This is due to the action of the regulator itself: it actively tries to make FB = Vref to regulate the output. So the DAC sinking or sourcing current from FB is exactly balanced by Vout shifting up or down to cancel it.

Circuit 2 is fine, should work. Scale the divider as needed to fit within your ADCs common mode range.

That said, do you even need to measure the Vout? Read on.


Predicting Vout from Vdac

Voltage regulators that use external negative feedback (like all DCDC types and most linears, but notably not the LM317) behave much like op-amps. The (+) input comes from an internal voltage reference, while the (-) input comes from the FB pin.

So we can analyze the behavior using op-amp math.

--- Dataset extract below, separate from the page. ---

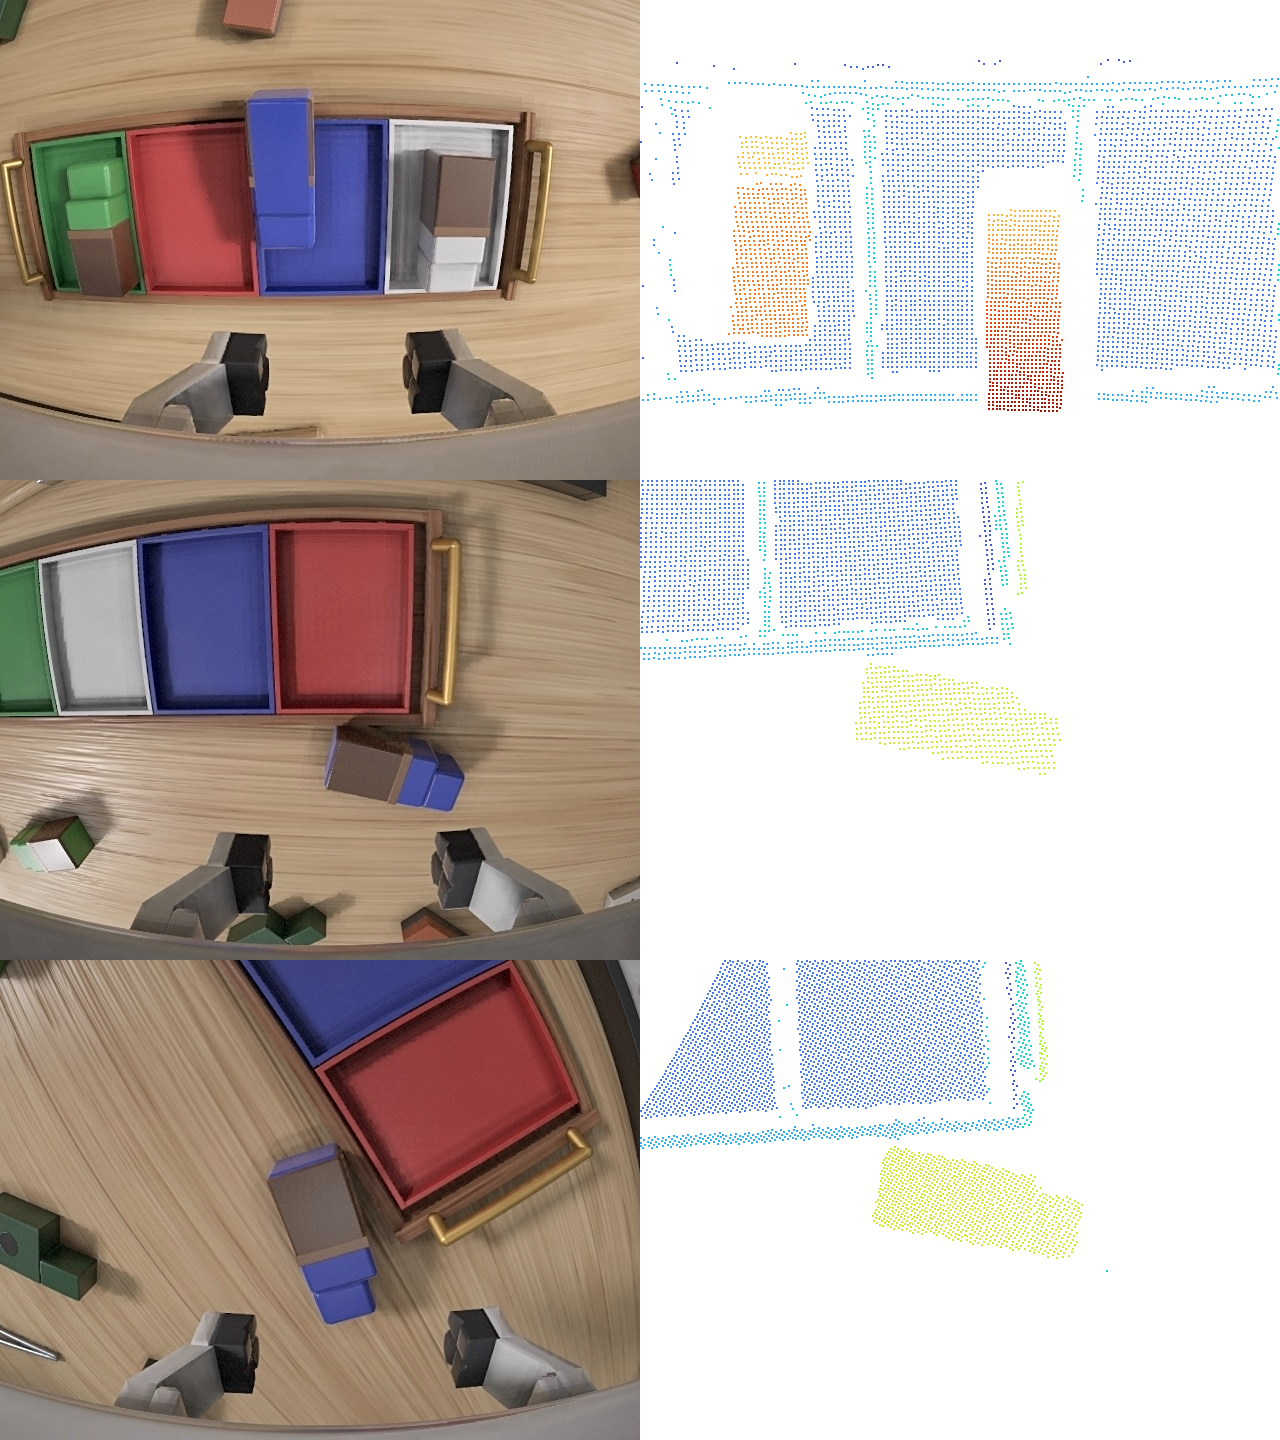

We know that when the regulator is working (loop closed) it behaves like an op-amp - its inputs are the same voltage:

  • \$ Vref = FB \$

So to understand the DAC influence we need to find the currents of each resistor feeding to the FB (-) input:

  • \$ I(R1) = \frac {Vout-Vref} {R1} = \frac {Vout} {R1} - \frac {Vref}{R1}\$
  • \$ I(R2) = \frac {0V-Vref} {R2} = \frac {0V}{R2} - \frac {Vref}{R2}\$
  • \$ I(R3) = \frac {Vdac-Vref} {R3} = \frac {Vdac}{R3} - \frac {Vref} {R3}\$

We also know that based on Kirchhoff's Current law, the sum of all the currents to and from FB is zero:

  • \$ I(R1) + I(R2) + I(R3) = 0\$

Substituting and solving for Vout:

  • \$ [\frac {Vout} {R1} - \frac {Vref} {R1}] + [\frac {0V} {R2} - \frac {Vref} {R2}] + [\frac {Vdac}{R3} - \frac {Vref}{R3}] = 0\$

  • \$Vout = -[\frac {-Vref} {R1} + \frac {0V} {R2} - \frac {Vref} {R2} + \frac {Vdac} {R3} - \frac {Vref} {R3}] * R1\$

Finally, changing signs and simplifying:

  • \$Vout = Vref [1 + \frac {R1} {R2} ] + (Vref-Vdac) \frac {R1} {R3}\$

If you use a current DAC the math gets simpler. Example: DS4432 (datasheet here). This kind of DAC doesn't care about Vref or FB voltage, as it sinks or sources current. Very handy.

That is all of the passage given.